The new law raises the age for those who must meet these additional work requirements to 65 and younger, whereas they currently apply to 55-year-olds and younger.
In addition, it requires parents and household members to meet the additional work requirements (similar to those of someone without a dependent child) if the child is age 14 and older. Currently, those with a child under 18 are exempt from the requirements.
There is also exemptions for SNAP recipients who are Indians (Native Americans), Urban Indians, or California Indians from the additional work requirements.
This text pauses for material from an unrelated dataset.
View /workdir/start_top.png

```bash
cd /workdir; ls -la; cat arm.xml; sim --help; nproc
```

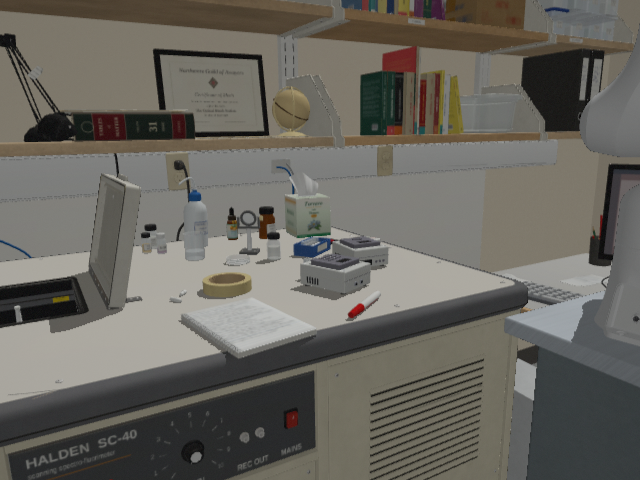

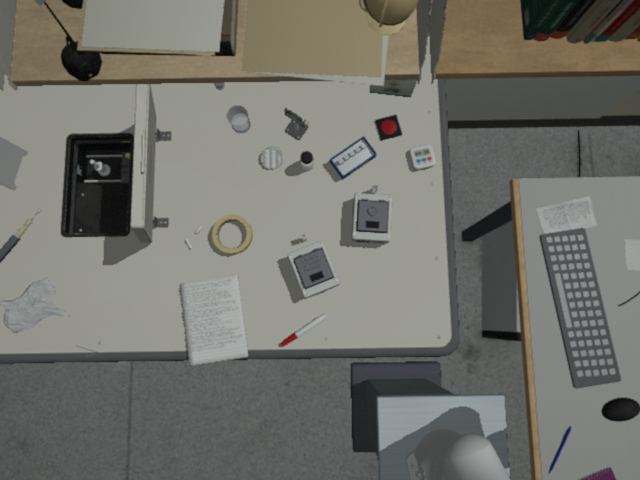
Further, the program will no longer be 100% federally funded, and in 2028, states will be required to pay 5% of the benefits.
According to U.S. & World News Report, some resources facing cuts, include the WIC program for pregnant women or those caring for children under age 6; school meal programs via the National School Lunch Program; the Emergency Food Assistance Program;
Senior Farmers’ Market Nutrition Program which provides low-income seniors with coupons to buy eligible foods at farmers’ markets, roadside stands and community-supported agriculture; the Commodity Supplemental Food Program for seniors at least 60; Meals on Wheels America; and community food distribution sites.
The Food Research & Action Center expressed deep disappointment, saying the USDA quietly released an alarming memo on Oct. 3 that announced states have until November 1 to implement some of the most harmful SNAP cuts in decades.
“The new rules expand harsh time limits and work requirements on SNAP for adults up to age 65, including veterans, caregivers, parents of children 14 and older, unhoused, and young adults aging out of foster care,” stated its news release.
Families are struggling more than ever, food prices are 2.7 percent higher than last year, and the cost of housing, fuel and childcare continues to climb,” the release reads.
“These rules mean that a mother homeschooling her 15-year-old will lose benefits because caregiving doesn’t ‘count’ as work. A veteran with unpredictable shifts will lose benefits for failing to meet rigid reporting rules.
A grandmother who retired early to help raise her grandchild will be cut off because unpaid family care is not recognized. These are not people refusing to work, they are Americans doing their best in an economy that increasingly works against them,” continued the Food Research & Action Center.
According to Feeding America, 1 in 5 children (over 13 million) do not have enough food and over 50 million turned to food banks and pantries for help. Food Banks anticipate increased need as SNAP benefit cuts take effect.
“In the bigger picture, we’ve now got to get serious about acquiring land and controlling the logistical food supply chain from the field to the meal,” stated Student Min. Abdul Haleem Muhammad, reiterating what the Most Honorable Elijah Muhammad and the Honorable Minister Louis Farrakhan have taught for decades. (Final Call Staff contributed to this report.)